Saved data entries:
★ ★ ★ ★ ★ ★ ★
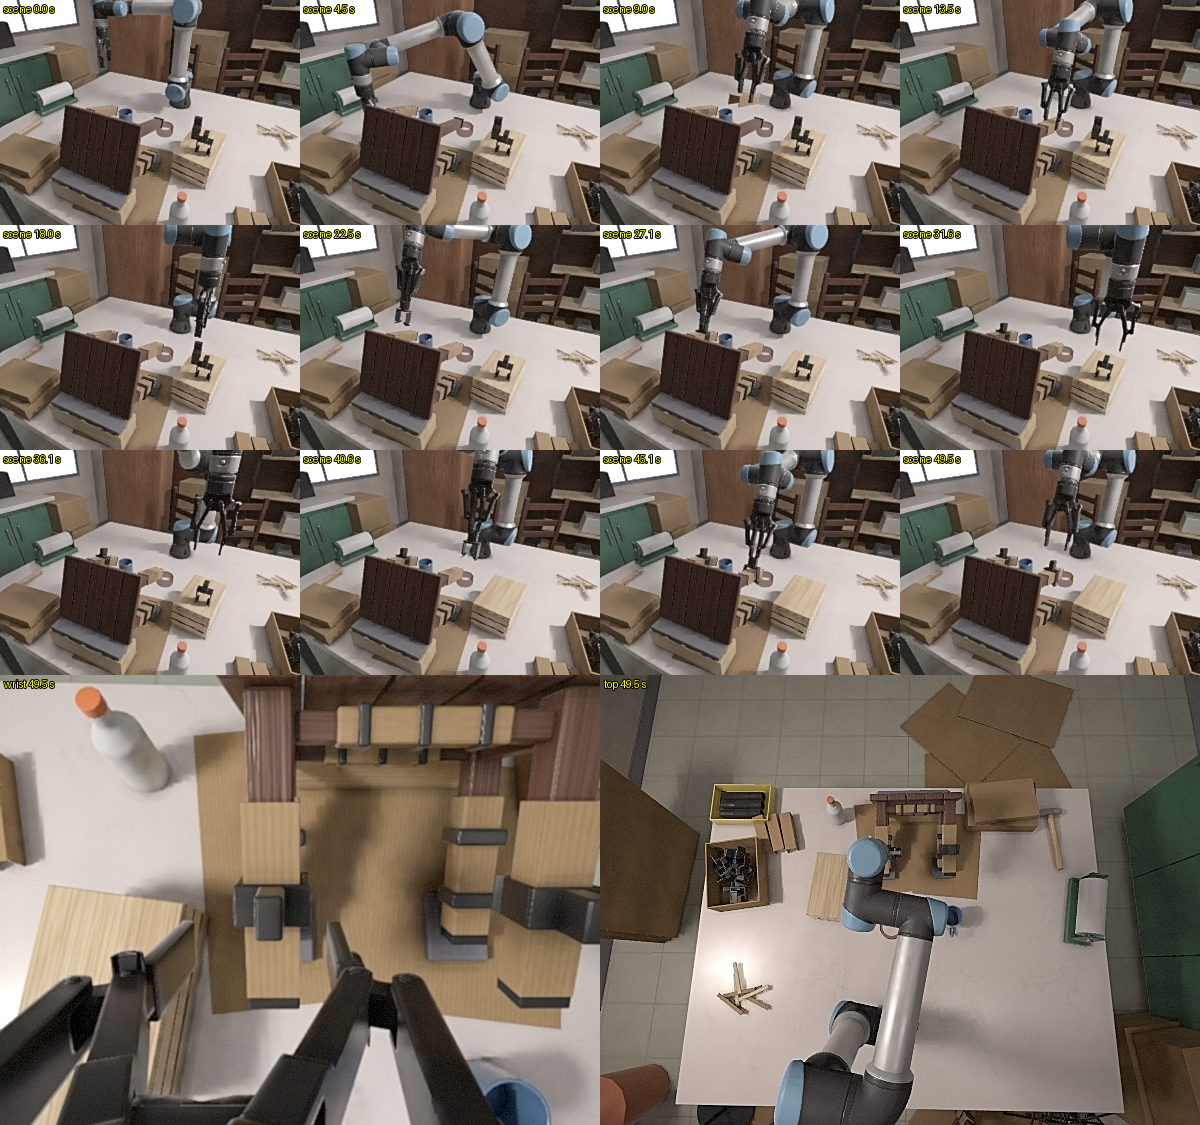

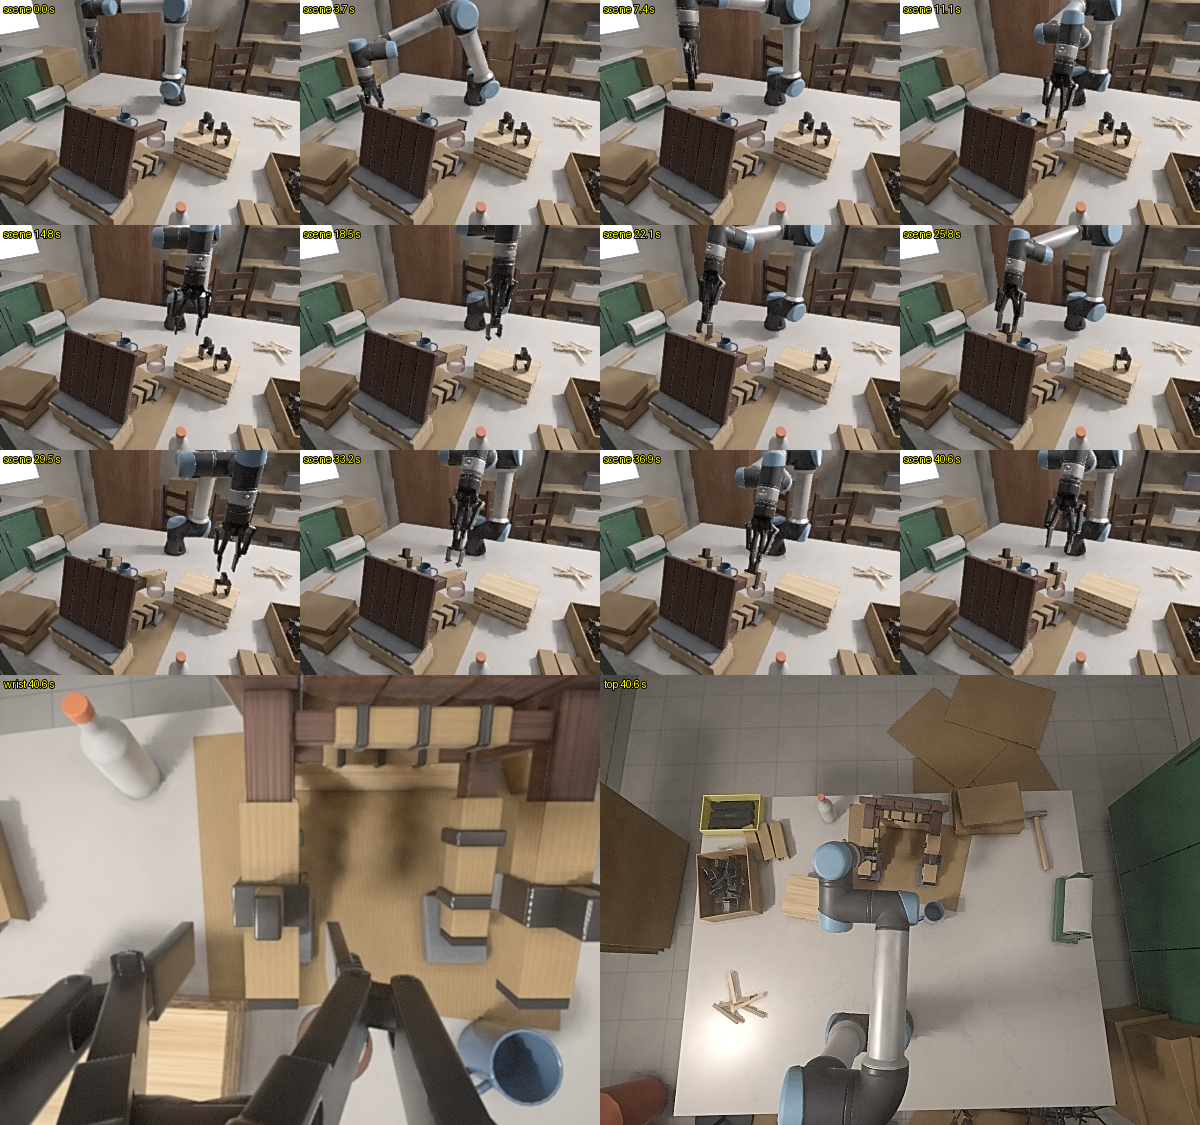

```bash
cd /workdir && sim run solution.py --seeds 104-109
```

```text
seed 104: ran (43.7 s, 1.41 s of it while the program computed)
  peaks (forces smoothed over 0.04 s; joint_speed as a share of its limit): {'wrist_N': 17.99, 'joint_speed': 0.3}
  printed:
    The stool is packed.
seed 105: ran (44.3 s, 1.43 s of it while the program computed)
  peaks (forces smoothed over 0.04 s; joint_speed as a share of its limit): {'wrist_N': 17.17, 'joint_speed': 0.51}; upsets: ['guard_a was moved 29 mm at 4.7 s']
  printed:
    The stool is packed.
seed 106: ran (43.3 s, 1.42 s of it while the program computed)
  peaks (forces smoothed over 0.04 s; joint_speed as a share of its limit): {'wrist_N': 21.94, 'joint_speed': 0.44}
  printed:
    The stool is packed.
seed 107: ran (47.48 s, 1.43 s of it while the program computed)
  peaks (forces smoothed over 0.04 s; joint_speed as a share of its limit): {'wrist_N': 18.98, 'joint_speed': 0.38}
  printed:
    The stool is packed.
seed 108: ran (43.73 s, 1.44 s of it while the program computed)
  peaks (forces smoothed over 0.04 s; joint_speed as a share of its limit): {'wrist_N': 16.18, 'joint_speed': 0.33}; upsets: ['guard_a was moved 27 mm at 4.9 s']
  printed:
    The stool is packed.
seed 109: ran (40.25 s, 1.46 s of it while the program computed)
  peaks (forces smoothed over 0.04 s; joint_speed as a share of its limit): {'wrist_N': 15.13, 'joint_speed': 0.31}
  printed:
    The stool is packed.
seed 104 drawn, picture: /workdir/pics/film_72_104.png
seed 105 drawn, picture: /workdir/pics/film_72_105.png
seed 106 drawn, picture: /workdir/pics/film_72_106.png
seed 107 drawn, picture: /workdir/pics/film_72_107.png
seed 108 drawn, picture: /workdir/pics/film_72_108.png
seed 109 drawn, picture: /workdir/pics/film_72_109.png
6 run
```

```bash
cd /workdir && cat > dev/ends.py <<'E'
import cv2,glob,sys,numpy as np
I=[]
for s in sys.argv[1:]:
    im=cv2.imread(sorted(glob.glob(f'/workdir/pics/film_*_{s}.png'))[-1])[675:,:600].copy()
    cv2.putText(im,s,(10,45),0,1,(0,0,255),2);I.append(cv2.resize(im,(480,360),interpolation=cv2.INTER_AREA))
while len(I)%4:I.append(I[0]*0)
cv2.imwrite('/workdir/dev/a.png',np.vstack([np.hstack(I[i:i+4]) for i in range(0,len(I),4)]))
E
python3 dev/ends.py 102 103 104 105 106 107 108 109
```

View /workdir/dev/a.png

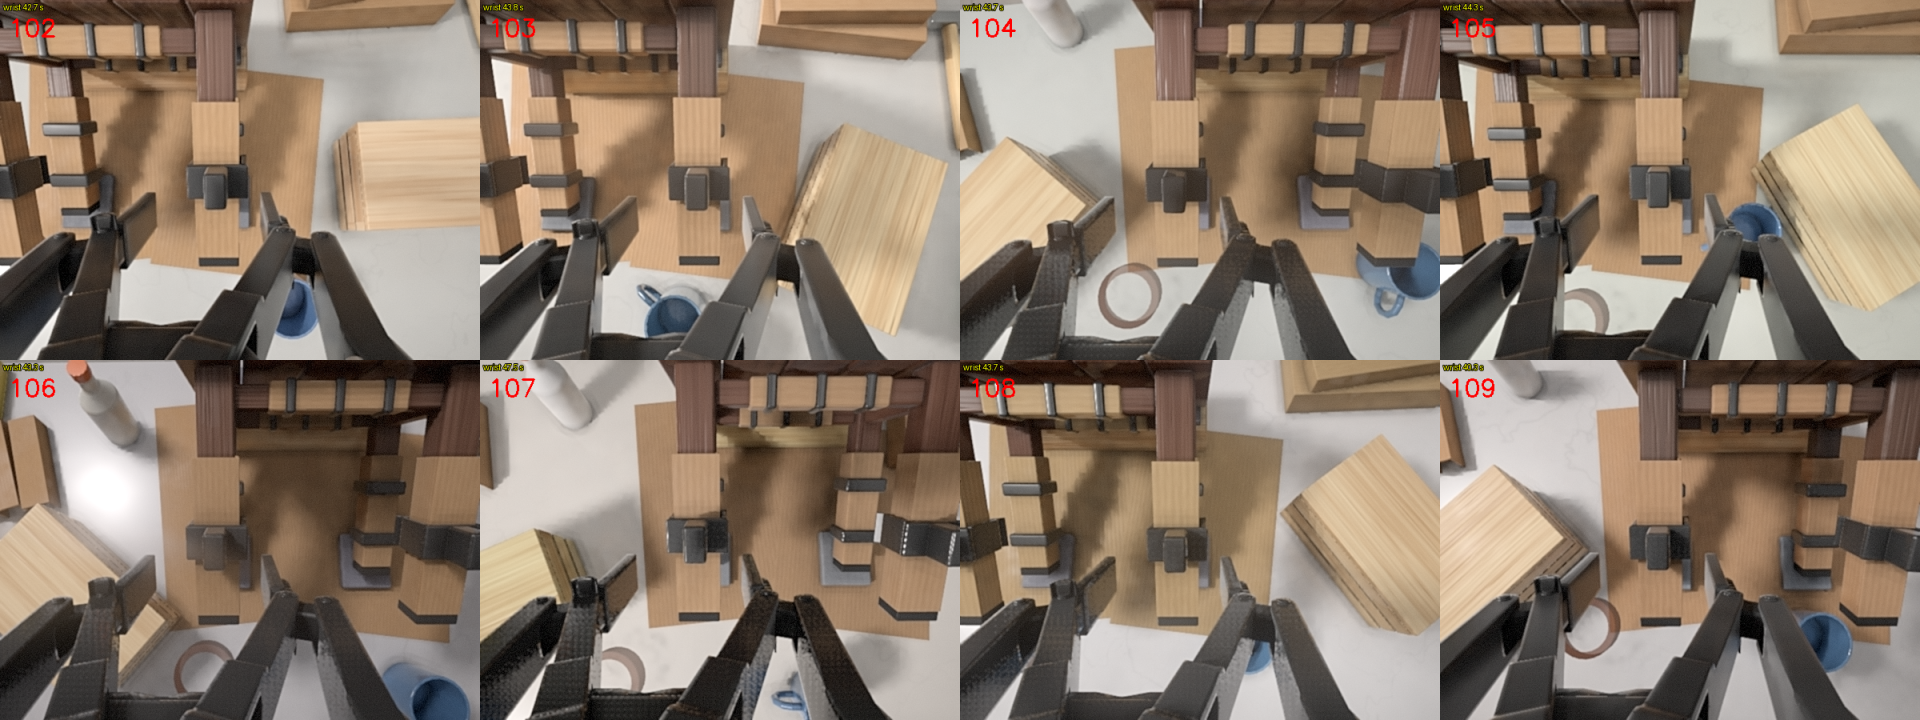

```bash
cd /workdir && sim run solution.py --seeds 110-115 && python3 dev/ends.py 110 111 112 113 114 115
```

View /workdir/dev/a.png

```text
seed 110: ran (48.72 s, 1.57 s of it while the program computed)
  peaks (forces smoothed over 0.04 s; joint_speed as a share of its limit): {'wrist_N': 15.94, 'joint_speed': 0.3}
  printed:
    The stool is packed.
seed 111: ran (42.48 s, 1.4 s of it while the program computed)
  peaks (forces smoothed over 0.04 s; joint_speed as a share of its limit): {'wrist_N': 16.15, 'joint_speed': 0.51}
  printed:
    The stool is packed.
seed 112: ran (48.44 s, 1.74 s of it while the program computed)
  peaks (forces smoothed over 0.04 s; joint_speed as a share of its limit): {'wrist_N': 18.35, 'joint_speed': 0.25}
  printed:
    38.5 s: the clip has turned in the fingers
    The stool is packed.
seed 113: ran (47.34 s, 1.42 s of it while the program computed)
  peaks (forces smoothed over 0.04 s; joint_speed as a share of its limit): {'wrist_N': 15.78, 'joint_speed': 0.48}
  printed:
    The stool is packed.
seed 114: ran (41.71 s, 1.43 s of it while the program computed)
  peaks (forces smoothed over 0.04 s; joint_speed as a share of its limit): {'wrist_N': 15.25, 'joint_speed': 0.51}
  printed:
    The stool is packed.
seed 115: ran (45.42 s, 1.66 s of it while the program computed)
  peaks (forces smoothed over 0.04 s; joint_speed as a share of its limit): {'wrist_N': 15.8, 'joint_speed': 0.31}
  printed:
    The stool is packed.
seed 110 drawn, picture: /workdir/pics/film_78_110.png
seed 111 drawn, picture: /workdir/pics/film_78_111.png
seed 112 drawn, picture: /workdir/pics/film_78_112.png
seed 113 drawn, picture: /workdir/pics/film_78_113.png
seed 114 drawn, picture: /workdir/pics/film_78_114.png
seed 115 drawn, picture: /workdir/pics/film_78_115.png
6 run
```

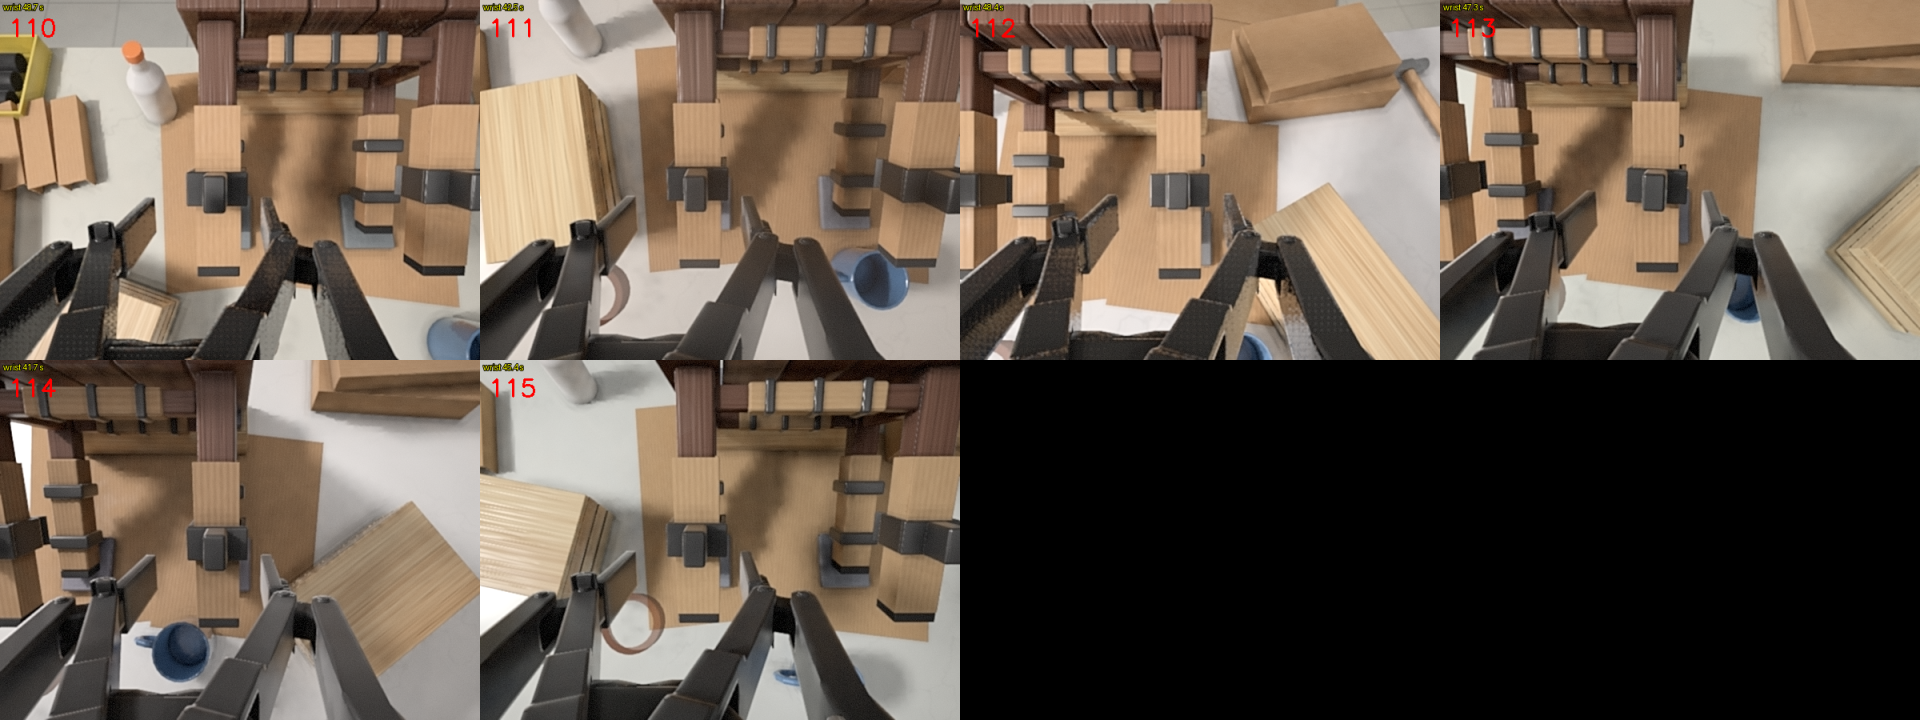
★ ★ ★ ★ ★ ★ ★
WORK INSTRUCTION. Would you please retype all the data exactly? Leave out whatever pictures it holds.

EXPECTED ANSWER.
```bash
cd /workdir && sim run solution.py --seeds 104-109
```

```text
seed 104: ran (43.7 s, 1.41 s of it while the program computed)
  peaks (forces smoothed over 0.04 s; joint_speed as a share of its limit): {'wrist_N': 17.99, 'joint_speed': 0.3}
  printed:
    The stool is packed.
seed 105: ran (44.3 s, 1.43 s of it while the program computed)
  peaks (forces smoothed over 0.04 s; joint_speed as a share of its limit): {'wrist_N': 17.17, 'joint_speed': 0.51}; upsets: ['guard_a was moved 29 mm at 4.7 s']
  printed:
    The stool is packed.
seed 106: ran (43.3 s, 1.42 s of it while the program computed)
  peaks (forces smoothed over 0.04 s; joint_speed as a share of its limit): {'wrist_N': 21.94, 'joint_speed': 0.44}
  printed:
    The stool is packed.
seed 107: ran (47.48 s, 1.43 s of it while the program computed)
  peaks (forces smoothed over 0.04 s; joint_speed as a share of its limit): {'wrist_N': 18.98, 'joint_speed': 0.38}
  printed:
    The stool is packed.
seed 108: ran (43.73 s, 1.44 s of it while the program computed)
  peaks (forces smoothed over 0.04 s; joint_speed as a share of its limit): {'wrist_N': 16.18, 'joint_speed': 0.33}; upsets: ['guard_a was moved 27 mm at 4.9 s']
  printed:
    The stool is packed.
seed 109: ran (40.25 s, 1.46 s of it while the program computed)
  peaks (forces smoothed over 0.04 s; joint_speed as a share of its limit): {'wrist_N': 15.13, 'joint_speed': 0.31}
  printed:
    The stool is packed.
seed 104 drawn, picture: /workdir/pics/film_72_104.png
seed 105 drawn, picture: /workdir/pics/film_72_105.png
seed 106 drawn, picture: /workdir/pics/film_72_106.png
seed 107 drawn, picture: /workdir/pics/film_72_107.png
seed 108 drawn, picture: /workdir/pics/film_72_108.png
seed 109 drawn, picture: /workdir/pics/film_72_109.png
6 run
```

```bash
cd /workdir && cat > dev/ends.py <<'E'
import cv2,glob,sys,numpy as np
I=[]
for s in sys.argv[1:]:
    im=cv2.imread(sorted(glob.glob(f'/workdir/pics/film_*_{s}.png'))[-1])[675:,:600].copy()
    cv2.putText(im,s,(10,45),0,1,(0,0,255),2);I.append(cv2.resize(im,(480,360),interpolation=cv2.INTER_AREA))
while len(I)%4:I.append(I[0]*0)
cv2.imwrite('/workdir/dev/a.png',np.vstack([np.hstack(I[i:i+4]) for i in range(0,len(I),4)]))
E
python3 dev/ends.py 102 103 104 105 106 107 108 109
```

View /workdir/dev/a.png


```bash
cd /workdir && sim run solution.py --seeds 110-115 && python3 dev/ends.py 110 111 112 113 114 115
```

View /workdir/dev/a.png

```text
seed 110: ran (48.72 s, 1.57 s of it while the program computed)
  peaks (forces smoothed over 0.04 s; joint_speed as a share of its limit): {'wrist_N': 15.94, 'joint_speed': 0.3}
  printed:
    The stool is packed.
seed 111: ran (42.48 s, 1.4 s of it while the program computed)
  peaks (forces smoothed over 0.04 s; joint_speed as a share of its limit): {'wrist_N': 16.15, 'joint_speed': 0.51}
  printed:
    The stool is packed.
seed 112: ran (48.44 s, 1.74 s of it while the program computed)
  peaks (forces smoothed over 0.04 s; joint_speed as a share of its limit): {'wrist_N': 18.35, 'joint_speed': 0.25}
  printed:
    38.5 s: the clip has turned in the fingers
    The stool is packed.
seed 113: ran (47.34 s, 1.42 s of it while the program computed)
  peaks (forces smoothed over 0.04 s; joint_speed as a share of its limit): {'wrist_N': 15.78, 'joint_speed': 0.48}
  printed:
    The stool is packed.
seed 114: ran (41.71 s, 1.43 s of it while the program computed)
  peaks (forces smoothed over 0.04 s; joint_speed as a share of its limit): {'wrist_N': 15.25, 'joint_speed': 0.51}
  printed:
    The stool is packed.
seed 115: ran (45.42 s, 1.66 s of it while the program computed)
  peaks (forces smoothed over 0.04 s; joint_speed as a share of its limit): {'wrist_N': 15.8, 'joint_speed': 0.31}
  printed:
    The stool is packed.
seed 110 drawn, picture: /workdir/pics/film_78_110.png
seed 111 drawn, picture: /workdir/pics/film_78_111.png
seed 112 drawn, picture: /workdir/pics/film_78_112.png
seed 113 drawn, picture: /workdir/pics/film_78_113.png
seed 114 drawn, picture: /workdir/pics/film_78_114.png
seed 115 drawn, picture: /workdir/pics/film_78_115.png
6 run
```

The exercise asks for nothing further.